The Pressure Is on to Make Richer Wearables
On 12 November, Texas-based Fossil — a leading maker of watches, jewellery, handbags and other style accessories — announced its agreement to acquire Misfit Wearables for $260 million. Misfit was founded in 2011 and is a privately held maker of activity trackers, sleep monitors and connected light bulbs. Fossil expects the deal to be completed by the end of 2015, subject to customary closing conditions and regulatory approval.
CCS Insight’s estimates suggest that Misfit is the fourth-largest manufacturer of quantified self devices in the world. It has a particularly strong position in China, but competitive pressure from the top three players — Fitbit, Xiaomi and Jawbone — is making it difficult to gain more share.
Our worldwide market forecast for wearables expects that quantified self devices, including fitness and activity trackers, will account for 57 percent of all wearables sold in 2015, and will continue to account for more than half of the wearables market volume until 2019.
The acquisition was announced by Fossil alongside its 3Q15 report. Fossil’s results and forward guidance disappointed investors, causing the company’s shares to decline more than 15 percent in extended-hours trading. It posted net quarterly income of $57.5 million, compared with $103.7 million in the third quarter of 2014, and revenue fell to $771.3 million from $894.5 million a year ago. The company’s management referred to the current environment for its product line as “challenging”.

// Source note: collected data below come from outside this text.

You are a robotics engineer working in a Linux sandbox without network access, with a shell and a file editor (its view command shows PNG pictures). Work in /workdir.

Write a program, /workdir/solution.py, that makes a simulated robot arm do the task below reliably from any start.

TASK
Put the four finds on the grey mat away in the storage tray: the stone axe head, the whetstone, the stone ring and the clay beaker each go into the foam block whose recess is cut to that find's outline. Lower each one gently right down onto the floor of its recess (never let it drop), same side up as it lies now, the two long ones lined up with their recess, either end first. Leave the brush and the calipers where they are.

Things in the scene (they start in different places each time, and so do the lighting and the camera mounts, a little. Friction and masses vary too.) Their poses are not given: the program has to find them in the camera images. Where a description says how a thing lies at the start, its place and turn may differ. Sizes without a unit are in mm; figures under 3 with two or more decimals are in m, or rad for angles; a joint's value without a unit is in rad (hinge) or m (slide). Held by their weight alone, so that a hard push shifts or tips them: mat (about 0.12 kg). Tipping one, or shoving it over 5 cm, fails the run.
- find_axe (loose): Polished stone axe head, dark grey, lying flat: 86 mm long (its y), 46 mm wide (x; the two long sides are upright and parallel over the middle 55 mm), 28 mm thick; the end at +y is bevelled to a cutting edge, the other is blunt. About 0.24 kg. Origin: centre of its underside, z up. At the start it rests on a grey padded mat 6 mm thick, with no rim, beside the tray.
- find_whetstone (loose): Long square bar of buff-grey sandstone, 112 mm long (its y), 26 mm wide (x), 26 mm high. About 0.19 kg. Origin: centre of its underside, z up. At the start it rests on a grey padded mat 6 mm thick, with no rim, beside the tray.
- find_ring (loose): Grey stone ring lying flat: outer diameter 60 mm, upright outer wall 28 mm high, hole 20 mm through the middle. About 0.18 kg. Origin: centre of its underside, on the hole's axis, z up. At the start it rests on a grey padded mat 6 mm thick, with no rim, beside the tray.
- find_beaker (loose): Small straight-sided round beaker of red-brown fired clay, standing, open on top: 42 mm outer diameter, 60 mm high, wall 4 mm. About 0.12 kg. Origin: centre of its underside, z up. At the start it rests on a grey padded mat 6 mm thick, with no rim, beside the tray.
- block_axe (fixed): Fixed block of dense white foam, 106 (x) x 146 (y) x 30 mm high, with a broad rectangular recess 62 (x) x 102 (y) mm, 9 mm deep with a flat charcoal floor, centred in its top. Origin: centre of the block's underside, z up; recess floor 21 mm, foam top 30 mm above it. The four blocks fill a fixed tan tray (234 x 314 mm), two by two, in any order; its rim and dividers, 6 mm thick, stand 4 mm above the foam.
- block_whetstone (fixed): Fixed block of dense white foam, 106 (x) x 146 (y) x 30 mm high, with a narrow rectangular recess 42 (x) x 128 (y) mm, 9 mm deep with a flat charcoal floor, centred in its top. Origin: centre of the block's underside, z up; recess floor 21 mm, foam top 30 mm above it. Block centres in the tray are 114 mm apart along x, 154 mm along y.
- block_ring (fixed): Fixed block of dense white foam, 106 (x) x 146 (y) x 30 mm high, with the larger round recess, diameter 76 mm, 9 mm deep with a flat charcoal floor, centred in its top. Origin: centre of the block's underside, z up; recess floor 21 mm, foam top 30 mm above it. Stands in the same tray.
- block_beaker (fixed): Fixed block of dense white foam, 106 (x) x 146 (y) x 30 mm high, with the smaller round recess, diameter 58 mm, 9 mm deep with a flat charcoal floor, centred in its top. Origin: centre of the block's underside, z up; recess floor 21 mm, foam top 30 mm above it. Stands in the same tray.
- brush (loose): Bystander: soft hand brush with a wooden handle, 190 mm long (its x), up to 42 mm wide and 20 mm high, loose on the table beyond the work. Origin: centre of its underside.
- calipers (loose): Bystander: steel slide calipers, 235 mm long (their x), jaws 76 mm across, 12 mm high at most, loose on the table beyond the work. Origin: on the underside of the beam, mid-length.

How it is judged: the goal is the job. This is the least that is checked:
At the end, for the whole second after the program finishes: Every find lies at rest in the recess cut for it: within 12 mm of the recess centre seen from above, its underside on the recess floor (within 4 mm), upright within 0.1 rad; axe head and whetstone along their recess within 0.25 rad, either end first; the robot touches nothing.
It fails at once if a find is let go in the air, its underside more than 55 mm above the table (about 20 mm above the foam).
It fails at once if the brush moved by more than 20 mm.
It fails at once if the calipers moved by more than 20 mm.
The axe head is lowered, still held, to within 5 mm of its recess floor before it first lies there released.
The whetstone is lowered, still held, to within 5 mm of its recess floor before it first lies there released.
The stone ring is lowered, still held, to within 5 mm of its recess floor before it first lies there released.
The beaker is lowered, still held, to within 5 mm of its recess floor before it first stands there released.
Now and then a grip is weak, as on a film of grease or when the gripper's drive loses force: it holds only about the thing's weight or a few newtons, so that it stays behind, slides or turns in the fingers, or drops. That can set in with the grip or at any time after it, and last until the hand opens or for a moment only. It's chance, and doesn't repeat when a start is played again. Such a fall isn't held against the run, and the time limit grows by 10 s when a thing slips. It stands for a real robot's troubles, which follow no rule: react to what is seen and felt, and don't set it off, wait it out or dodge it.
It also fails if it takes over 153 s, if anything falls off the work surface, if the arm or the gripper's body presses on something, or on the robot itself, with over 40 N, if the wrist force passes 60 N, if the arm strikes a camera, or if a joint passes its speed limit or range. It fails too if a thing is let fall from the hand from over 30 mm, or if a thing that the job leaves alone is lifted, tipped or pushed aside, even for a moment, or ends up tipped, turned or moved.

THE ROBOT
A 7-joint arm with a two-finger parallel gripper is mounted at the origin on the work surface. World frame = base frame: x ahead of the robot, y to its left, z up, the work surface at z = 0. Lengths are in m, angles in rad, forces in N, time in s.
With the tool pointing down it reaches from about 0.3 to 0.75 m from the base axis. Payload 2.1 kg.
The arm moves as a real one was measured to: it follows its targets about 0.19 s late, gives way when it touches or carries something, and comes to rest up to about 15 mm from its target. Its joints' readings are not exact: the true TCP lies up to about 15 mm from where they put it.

Fossil reports sales of more than 50 million watches and accessories per year, and has recently unveiled a set of wearable devices including fitness bands and smartwatches (see Instant Insight: Fossil Announces Fossil Q Line of Wearable Devices). The acquisition of Misfit will enable even more of Fossil’s products to become connected. The initial focus of connectivity will be on watches, but Fossil says that its portfolio of accessories will also become connected — a reference to the Internet of Things. Fossil will utilise Misfit’s existing cloud-based platform, device applications, intellectual property rights and talent pool to expand further into wearables and connectivity.
In addition to its own-branded watches, Fossil manufactures devices using leading style names including Adidas, Burberry, Diesel, DKNY, Emporio Armani and Michael Kors, and these could also benefit from Misfit’s platform.
CCS Insight believes that the introduction of the Apple Watch was a key incentive for the acquisition, as the device puts pressure on the makers of traditional watches. CCS Insight’s recently released wearables survey indicated high consumer awareness of the Apple Watch, which had leaped ahead to define the product segment. The survey outlines, unsurprisingly, that Apple has the lead in wearables mindshare.
CCS Insight had predicted more deals and partnerships among makers of wearables and watches (see Instant Insight: Baselworld 2015, for example). A series of acquisitions earlier in 2015 included moves by Adidas (which acquired app maker Runtastic), Amer Sports (which acquired Sports Tracker) and Under Armour (which acquired Endomondo, MapMyFitness and MyFitnessPal).
We see Fossil’s acquisition of Misfit as a smart move that should support Fossil’s transition into connected things. The company will continue to face challenges as the market for watches shifts into smart devices and centres on ecosystems from Apple and Google, but Fossil’s own-brand portfolio and array of top partners provides it with a strong chance of staying relevant.